Ecoprint, Inovasi Daur Ulang Berbahan Tumbuhan

Kepulan uap air membubung tinggi saat dandang untuk merebus kain diangkat. Api yang tidak terlalu besar juga sudah menyelesaikan tugasnya selama hampir 2 jam. Dandang itu berisi setidaknya tujuh hingga sepuluh gulungan kain. Kain-kain tersebut dibungkus rapi dan dibalut dengan perekat hingga tidak meninggalkan ruang. Gulungan kain yang masih panas tersebut dibiarkan mendingin agar dapat melanjutkan prosesnya.
03 Agustus 2021 /  Roni Hikmah Ramadhan
   
Ecoprint, Inovasi Daur Ulang Berbahan Tumbuhan

Proses tersebut merupakan salah satu langkah yang dilalui untuk menciptakan selembar kain yang memiliki motif tumbuhan. Eco-print, begitu masyarakat luas menyebutnya.
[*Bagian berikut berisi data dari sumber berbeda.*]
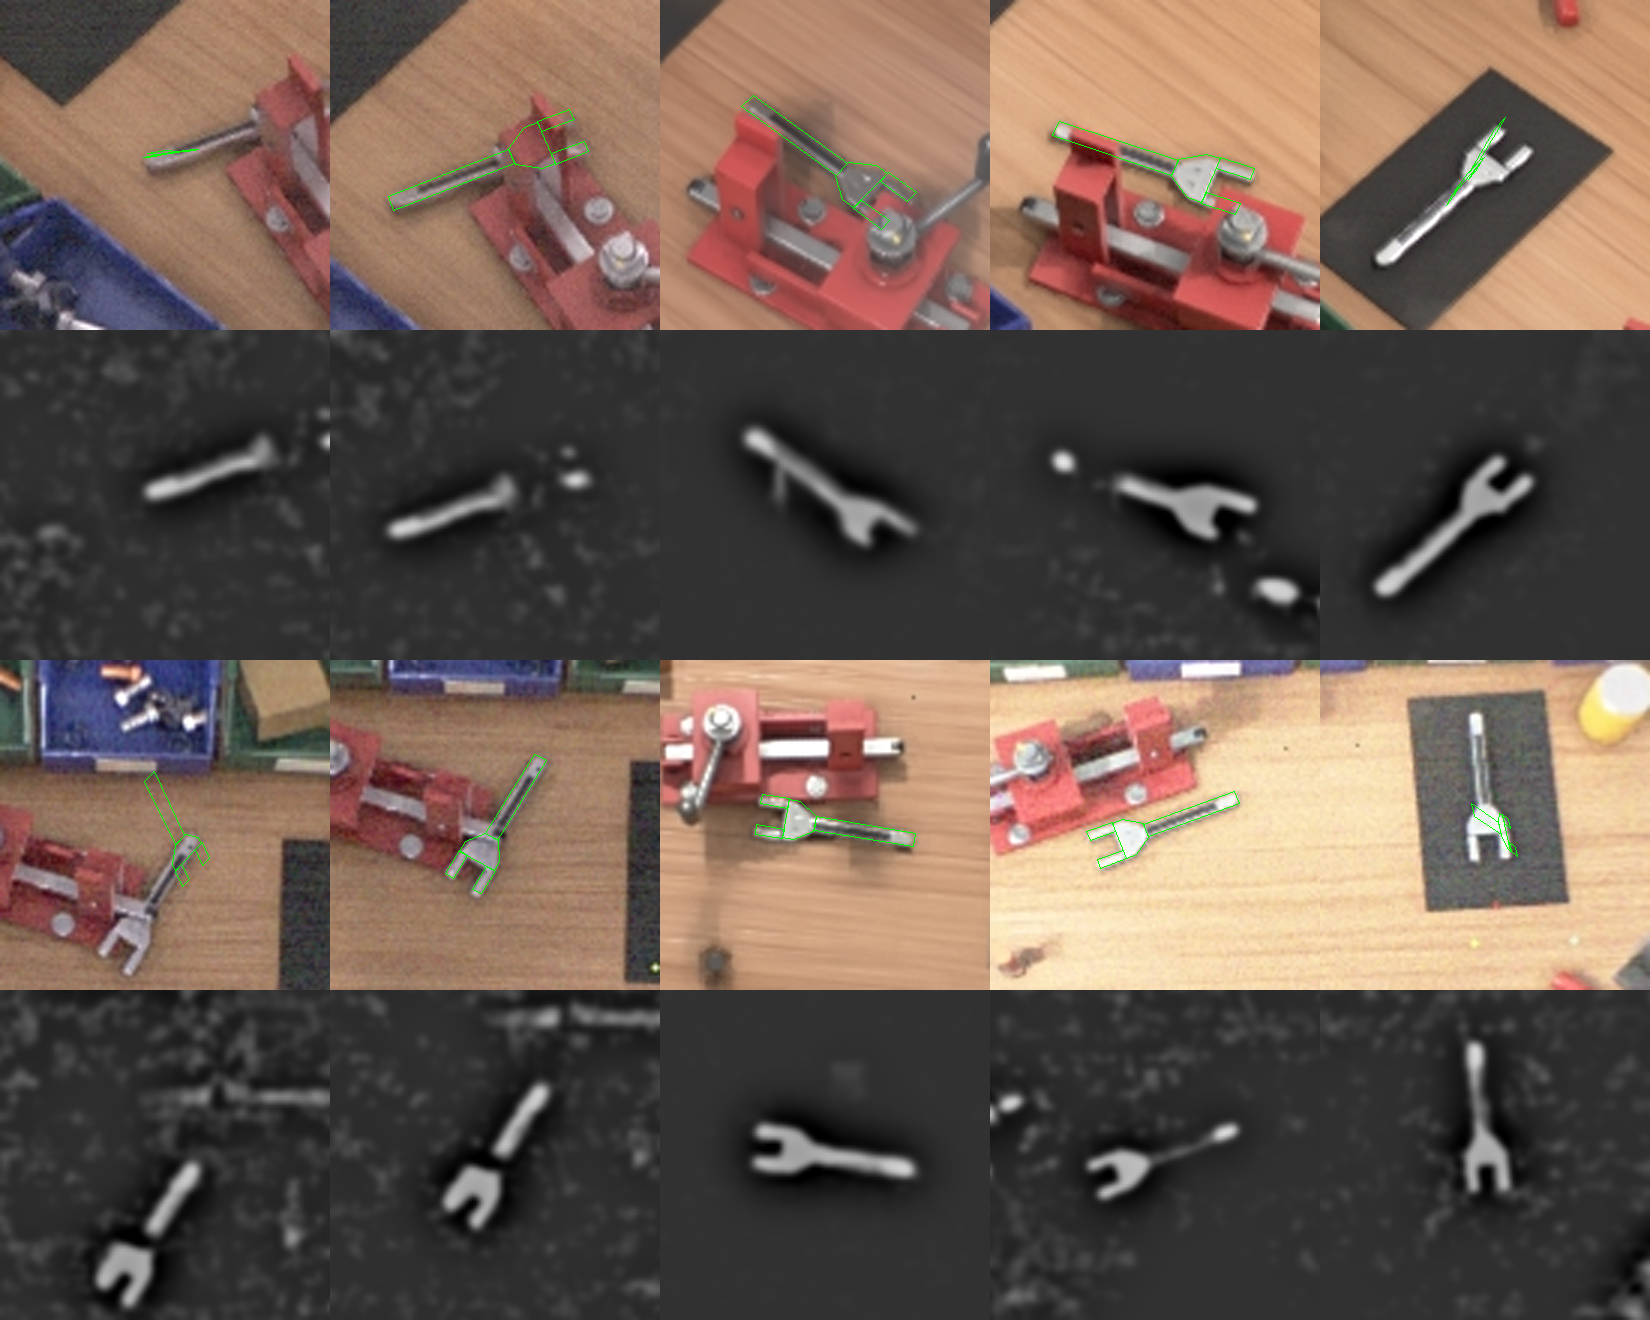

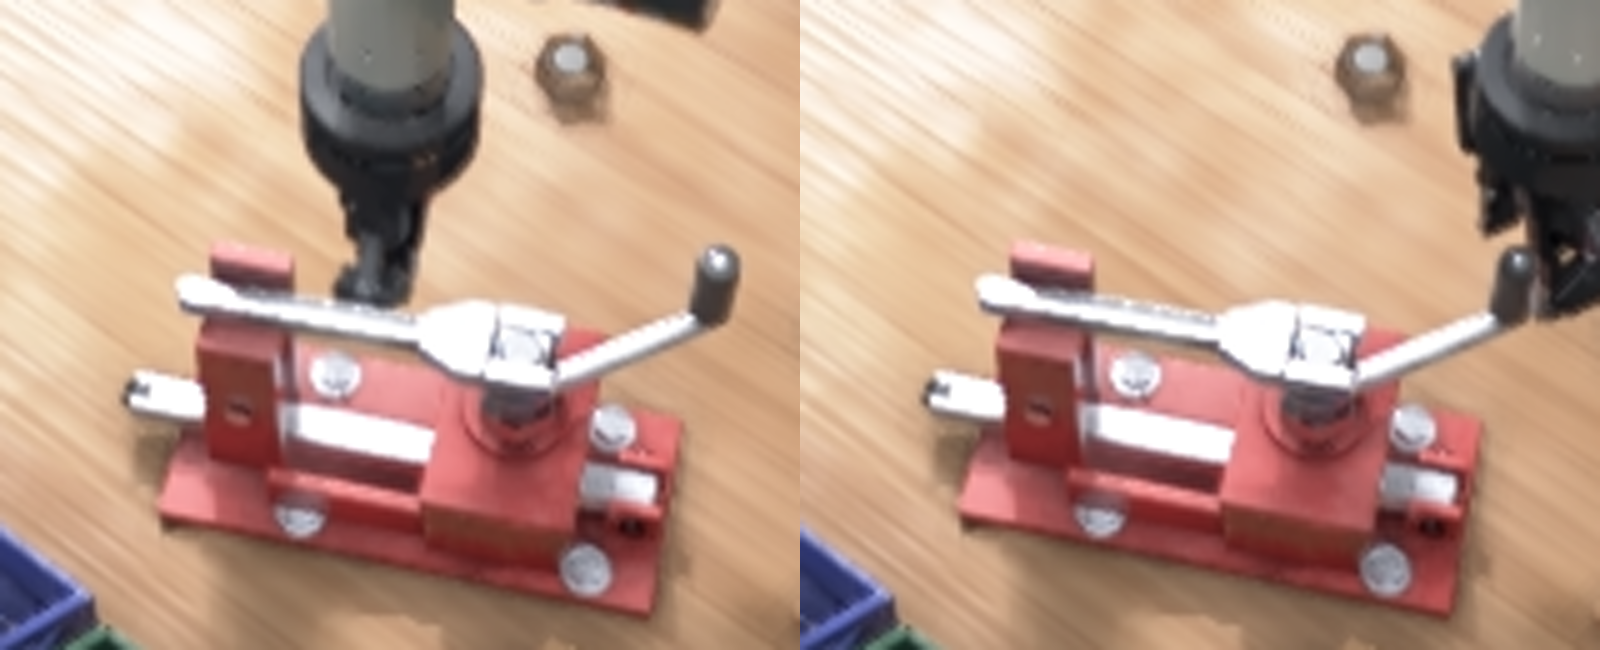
Eco-print merupakan proses menciptakan sebuah kain bermotif tumbuhan, di mana motif tersebut berasal dari tanaman asli. Eco-print mempertahankan warna dan bentuk dari tumbuhan yang menjadi motifnya. 

Iwan Risnasari, salah seorang dosen yang berasal dari Fakultas Kehutanan Universitas Sumatera Utara, terjun ke dunia Eco-print pada tahun 2019. Hal yang mendasarinya untuk menekuni Eco-print berasal dari niat untuk melakukan pengabdian kepada masyarakat sebagai salah satu tugas dosen dalam mengimplementasikan Tri Dharma Perguruan Tinggi. Ia memerhatikan sumber daya yang berlimpah di sekitar masyarakat untuk dijadikan bahan dasar dalam melakukan Eco-print. 

Hampir setiap hari wanita kelahiran Bondowoso 19 Agustus 1973 itu mengerjakan dengan tekun metode Eco-print untuk menciptakan berbagai macam produk. Dengan bantuan beberapa asisten yang ikut serta membantunya, Sari, begitu ia akrab disapa, menghasilkan Eco-print untuk jilbab, pashmina, tunik, kemeja, dan produk pakaian lainnya. Selain itu, ia juga menerapkan metode Eco-print untuk menghasilkan gelas, sampul buku, gantungan kunci, sepatu, hingga tas. Seluruh produk tersebut dikerjakan secara manual tanpa adanya bantuan peralatan canggih. 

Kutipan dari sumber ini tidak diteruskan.